La tradizionale Fiera agricola del 1° maggio a Oleggio è stata l’occasione per la raccolta di firme, promossa da Coldiretti Novara Vco, per «far sapere alla Commissione Europea che è sempre più necessaria l’etichettatura d’origine dei prodotti e far cambiare rotta all’Europa».

Afferma Sara Baudo, nella foto, presidente dell’associazione: «Anche la Fao ha sostenuto la necessità di indicare in etichetta l’origine degli alimenti, siamo ancor più determinati nel dire #stopcibofalso attraverso la raccolta di firme che prosegue con un consenso sempre più corale» il riferimento è alla diffusione della ricerca Fao/Bers che riconosce a livello internazionale il valore economico, sociale e reputazionale dei prodotti alimentari registrati con un’etichetta d’indicazione geografica.

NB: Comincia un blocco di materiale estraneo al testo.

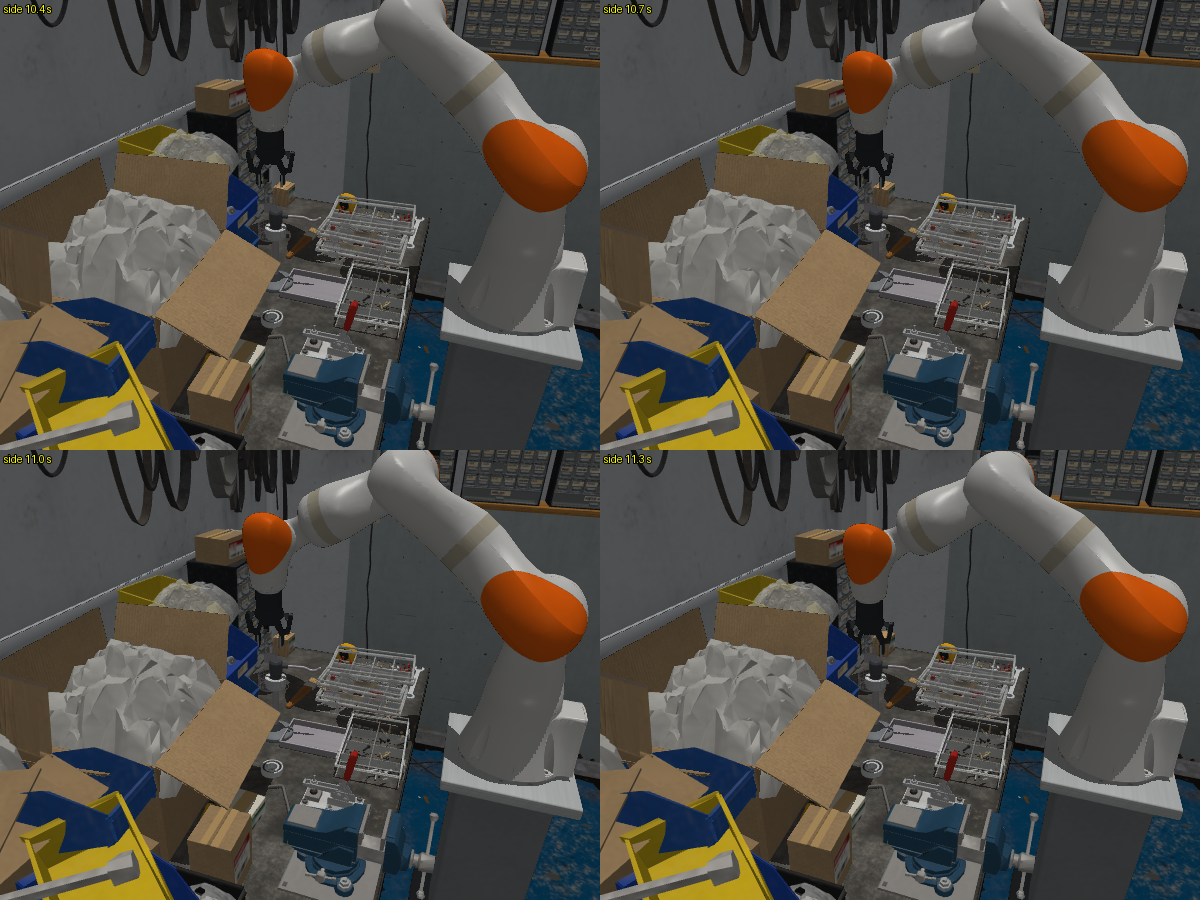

«I recenti accordi internazionali, dall’intesa con il Canada (Ceta) a quella siglata con il Giappone e Singapore, da quella con il Messico fino alla trattativa in corso con i Paesi del Sudamerica (Mercosur) – aggiunge – minano il patrimonio agroalimentare del nostro territorio, costituito da eccellenze riconosciute in tutto il mondo: dal riso, ai formaggi, al vino, ai salumi. Con la nostra raccolta di firme, alla quale ha aderito anche l’Unione Tutela Consumatori, chiediamo ai cittadini di aiutarci a difendere e proteggere quell’agricoltura che è, in realtà, patrimonio comune».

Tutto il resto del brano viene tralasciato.